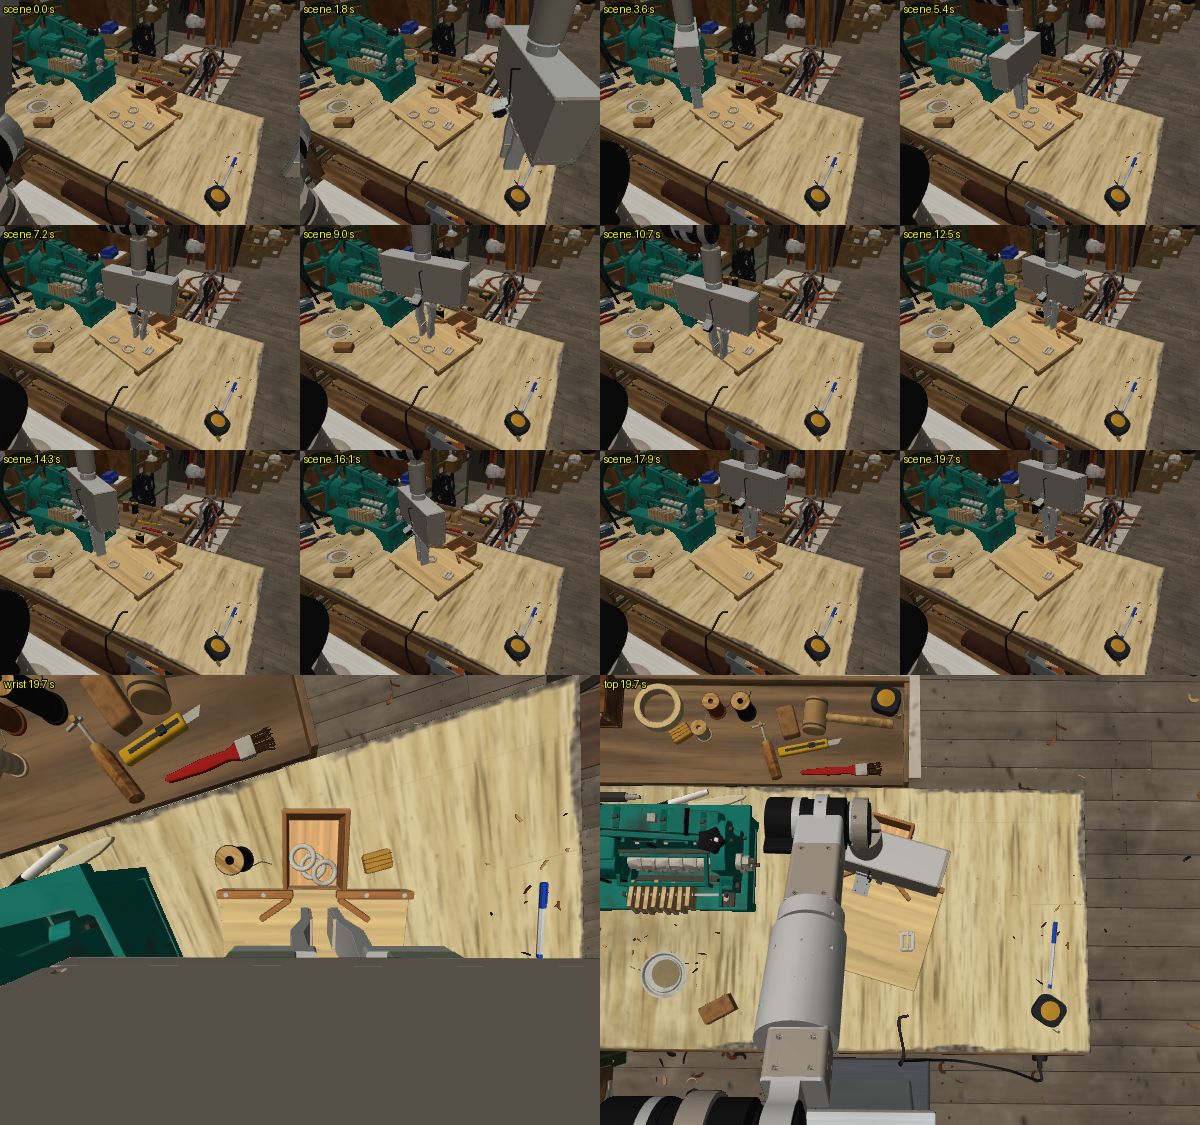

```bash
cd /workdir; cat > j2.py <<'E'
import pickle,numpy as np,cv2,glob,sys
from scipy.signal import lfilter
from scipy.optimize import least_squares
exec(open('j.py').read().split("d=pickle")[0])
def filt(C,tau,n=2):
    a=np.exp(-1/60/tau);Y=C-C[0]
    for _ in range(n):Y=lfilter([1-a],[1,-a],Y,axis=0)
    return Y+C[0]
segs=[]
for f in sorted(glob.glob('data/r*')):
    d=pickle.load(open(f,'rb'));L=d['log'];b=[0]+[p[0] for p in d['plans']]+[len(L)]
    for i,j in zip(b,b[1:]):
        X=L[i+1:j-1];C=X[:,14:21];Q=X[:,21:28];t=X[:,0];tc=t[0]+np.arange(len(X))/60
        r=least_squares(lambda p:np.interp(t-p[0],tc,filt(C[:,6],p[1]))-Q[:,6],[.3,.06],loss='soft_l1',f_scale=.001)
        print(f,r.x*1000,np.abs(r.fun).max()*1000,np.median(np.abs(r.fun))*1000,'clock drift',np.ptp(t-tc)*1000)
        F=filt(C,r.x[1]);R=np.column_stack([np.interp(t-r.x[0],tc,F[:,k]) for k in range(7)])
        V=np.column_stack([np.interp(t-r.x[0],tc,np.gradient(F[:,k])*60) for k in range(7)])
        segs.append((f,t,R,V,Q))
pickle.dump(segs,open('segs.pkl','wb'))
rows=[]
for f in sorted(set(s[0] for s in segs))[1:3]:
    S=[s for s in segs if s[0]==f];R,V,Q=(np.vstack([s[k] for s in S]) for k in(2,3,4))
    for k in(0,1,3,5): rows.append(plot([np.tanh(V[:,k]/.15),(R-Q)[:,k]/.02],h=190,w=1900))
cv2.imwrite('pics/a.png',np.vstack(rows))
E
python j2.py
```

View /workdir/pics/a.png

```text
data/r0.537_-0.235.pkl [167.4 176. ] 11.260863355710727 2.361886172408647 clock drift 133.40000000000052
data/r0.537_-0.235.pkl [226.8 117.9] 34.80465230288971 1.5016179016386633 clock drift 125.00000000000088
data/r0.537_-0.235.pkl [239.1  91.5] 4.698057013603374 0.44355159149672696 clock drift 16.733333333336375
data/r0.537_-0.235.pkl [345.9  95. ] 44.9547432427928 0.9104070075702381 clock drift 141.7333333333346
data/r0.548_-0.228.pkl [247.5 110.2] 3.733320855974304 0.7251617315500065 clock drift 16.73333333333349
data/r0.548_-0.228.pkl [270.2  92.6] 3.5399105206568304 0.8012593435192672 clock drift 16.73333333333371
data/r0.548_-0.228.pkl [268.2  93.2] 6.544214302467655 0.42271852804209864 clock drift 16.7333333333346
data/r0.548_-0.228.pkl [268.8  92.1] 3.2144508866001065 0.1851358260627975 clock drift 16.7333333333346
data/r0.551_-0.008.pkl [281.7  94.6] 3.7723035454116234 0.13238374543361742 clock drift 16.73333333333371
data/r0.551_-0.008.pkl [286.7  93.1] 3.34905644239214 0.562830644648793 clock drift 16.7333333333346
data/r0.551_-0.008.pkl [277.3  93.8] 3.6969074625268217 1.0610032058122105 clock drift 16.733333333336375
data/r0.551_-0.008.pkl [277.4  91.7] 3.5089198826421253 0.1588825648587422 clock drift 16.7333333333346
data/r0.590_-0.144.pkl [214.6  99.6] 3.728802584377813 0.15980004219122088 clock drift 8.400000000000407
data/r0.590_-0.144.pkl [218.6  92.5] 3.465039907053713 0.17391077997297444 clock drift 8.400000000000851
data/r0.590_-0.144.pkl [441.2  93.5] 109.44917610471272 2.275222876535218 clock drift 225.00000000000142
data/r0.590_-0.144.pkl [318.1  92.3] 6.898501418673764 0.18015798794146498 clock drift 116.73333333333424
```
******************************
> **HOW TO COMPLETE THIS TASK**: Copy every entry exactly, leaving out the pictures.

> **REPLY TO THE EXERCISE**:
```bash
cd /workdir; cat > j2.py <<'E'
import pickle,numpy as np,cv2,glob,sys
from scipy.signal import lfilter
from scipy.optimize import least_squares
exec(open('j.py').read().split("d=pickle")[0])
def filt(C,tau,n=2):
    a=np.exp(-1/60/tau);Y=C-C[0]
    for _ in range(n):Y=lfilter([1-a],[1,-a],Y,axis=0)
    return Y+C[0]
segs=[]
for f in sorted(glob.glob('data/r*')):
    d=pickle.load(open(f,'rb'));L=d['log'];b=[0]+[p[0] for p in d['plans']]+[len(L)]
    for i,j in zip(b,b[1:]):
        X=L[i+1:j-1];C=X[:,14:21];Q=X[:,21:28];t=X[:,0];tc=t[0]+np.arange(len(X))/60
        r=least_squares(lambda p:np.interp(t-p[0],tc,filt(C[:,6],p[1]))-Q[:,6],[.3,.06],loss='soft_l1',f_scale=.001)
        print(f,r.x*1000,np.abs(r.fun).max()*1000,np.median(np.abs(r.fun))*1000,'clock drift',np.ptp(t-tc)*1000)
        F=filt(C,r.x[1]);R=np.column_stack([np.interp(t-r.x[0],tc,F[:,k]) for k in range(7)])
        V=np.column_stack([np.interp(t-r.x[0],tc,np.gradient(F[:,k])*60) for k in range(7)])
        segs.append((f,t,R,V,Q))
pickle.dump(segs,open('segs.pkl','wb'))
rows=[]
for f in sorted(set(s[0] for s in segs))[1:3]:
    S=[s for s in segs if s[0]==f];R,V,Q=(np.vstack([s[k] for s in S]) for k in(2,3,4))
    for k in(0,1,3,5): rows.append(plot([np.tanh(V[:,k]/.15),(R-Q)[:,k]/.02],h=190,w=1900))
cv2.imwrite('pics/a.png',np.vstack(rows))
E
python j2.py
```

View /workdir/pics/a.png

```text
data/r0.537_-0.235.pkl [167.4 176. ] 11.260863355710727 2.361886172408647 clock drift 133.40000000000052
data/r0.537_-0.235.pkl [226.8 117.9] 34.80465230288971 1.5016179016386633 clock drift 125.00000000000088
data/r0.537_-0.235.pkl [239.1  91.5] 4.698057013603374 0.44355159149672696 clock drift 16.733333333336375
data/r0.537_-0.235.pkl [345.9  95. ] 44.9547432427928 0.9104070075702381 clock drift 141.7333333333346
data/r0.548_-0.228.pkl [247.5 110.2] 3.733320855974304 0.7251617315500065 clock drift 16.73333333333349
data/r0.548_-0.228.pkl [270.2  92.6] 3.5399105206568304 0.8012593435192672 clock drift 16.73333333333371
data/r0.548_-0.228.pkl [268.2  93.2] 6.544214302467655 0.42271852804209864 clock drift 16.7333333333346
data/r0.548_-0.228.pkl [268.8  92.1] 3.2144508866001065 0.1851358260627975 clock drift 16.7333333333346
data/r0.551_-0.008.pkl [281.7  94.6] 3.7723035454116234 0.13238374543361742 clock drift 16.73333333333371
data/r0.551_-0.008.pkl [286.7  93.1] 3.34905644239214 0.562830644648793 clock drift 16.7333333333346
data/r0.551_-0.008.pkl [277.3  93.8] 3.6969074625268217 1.0610032058122105 clock drift 16.733333333336375
data/r0.551_-0.008.pkl [277.4  91.7] 3.5089198826421253 0.1588825648587422 clock drift 16.7333333333346
data/r0.590_-0.144.pkl [214.6  99.6] 3.728802584377813 0.15980004219122088 clock drift 8.400000000000407
data/r0.590_-0.144.pkl [218.6  92.5] 3.465039907053713 0.17391077997297444 clock drift 8.400000000000851
data/r0.590_-0.144.pkl [441.2  93.5] 109.44917610471272 2.275222876535218 clock drift 225.00000000000142
data/r0.590_-0.144.pkl [318.1  92.3] 6.898501418673764 0.18015798794146498 clock drift 116.73333333333424
```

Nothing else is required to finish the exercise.